Pee Dee Electric Cooperative is a non-profit, electric cooperative located in Darlington, South Carolina that supplies electricity and other services to more than 30,000 consumers.
“Tier-one applications demand high performance and in the past this translated directly into expensive and overprovisioned storage,” said Robbie Howle, IT Manager at Pee Dee Electric Cooperative. “To help allocate the necessary storage that meets the performance demands of the application, without buying new storage, we leverage the SANsymphony-V platform as it accelerates and virtualizes all of the available storage within the organization. In fact, DataCore’s software-based approach to storage virtualization has drastically reduced costs by enabling us to virtualize storage devices we already had – eliminating the need to pay upwards of $500,000 for a traditional, hardware-based SAN. Moreover, the benefits of the DataCore virtualized storage infrastructure continue to manifest themselves perpetually and we have been able to get twice as much storage, better performance and achieve high availability in going with DataCore.”

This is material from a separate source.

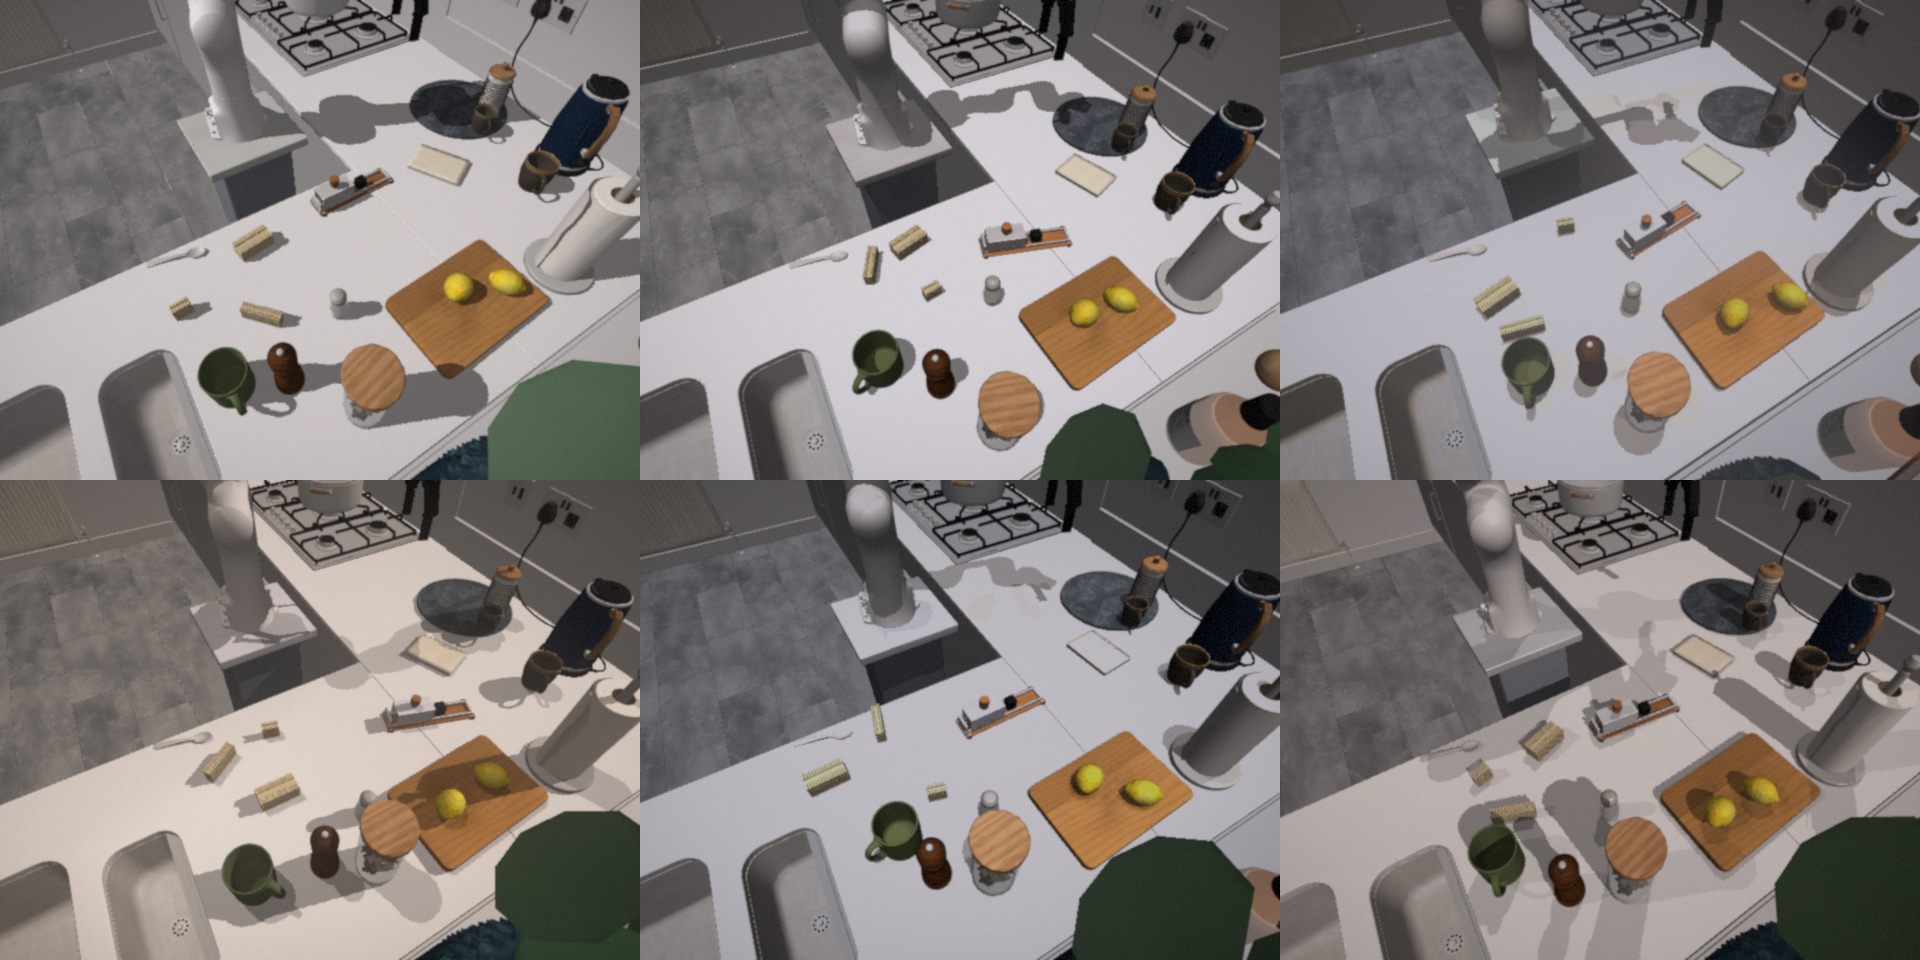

Software Management of Incompatible Storage Devices and Models
Many data centers feature a wide variety of storage arrays, devices and product models from a number of different vendors – including EMC, NetApp, IBM, Dell and HP – none of which are directly compatible. Interestingly, DataCore customers report that the issue of incompatibility generally surfaces more when dealing with different hardware models from the same vendor than between different vendors, and thus have turned to management tools that treat all hardware the same.
Maimonides Medical Center, based in Brooklyn, N.Y., is the third-largest independent teaching hospital in the U.S. The hospital has more than 800 physicians relying on its information systems to care for patients around-the-clock.
“Over the past 12 years, our data center has featured eight different storage arrays and various other storage devices from three different vendors,” said Gabriel Sandu, chief technology officer at Maimonides Medical Center. “By using DataCore’s SANsymphony software and currently with its latest iteration of SANsymphony-V R9, we have been able to seamlessly go from one storage array to the next with no downtime to our users. We are able to manage our SAN infrastructure without having to worry or be committed to any particular storage vendor. DataCore’s technology has also allowed us to use midrange storage arrays to get great performance – thereby not needing to go with the more expensive enterprise-class arrays from our preferred manufacturers. DataCore’s thin provisioning has also allowed us to save on storage costs as it allows us to be very efficient with our storage allocation and makes sure no storage goes unused.”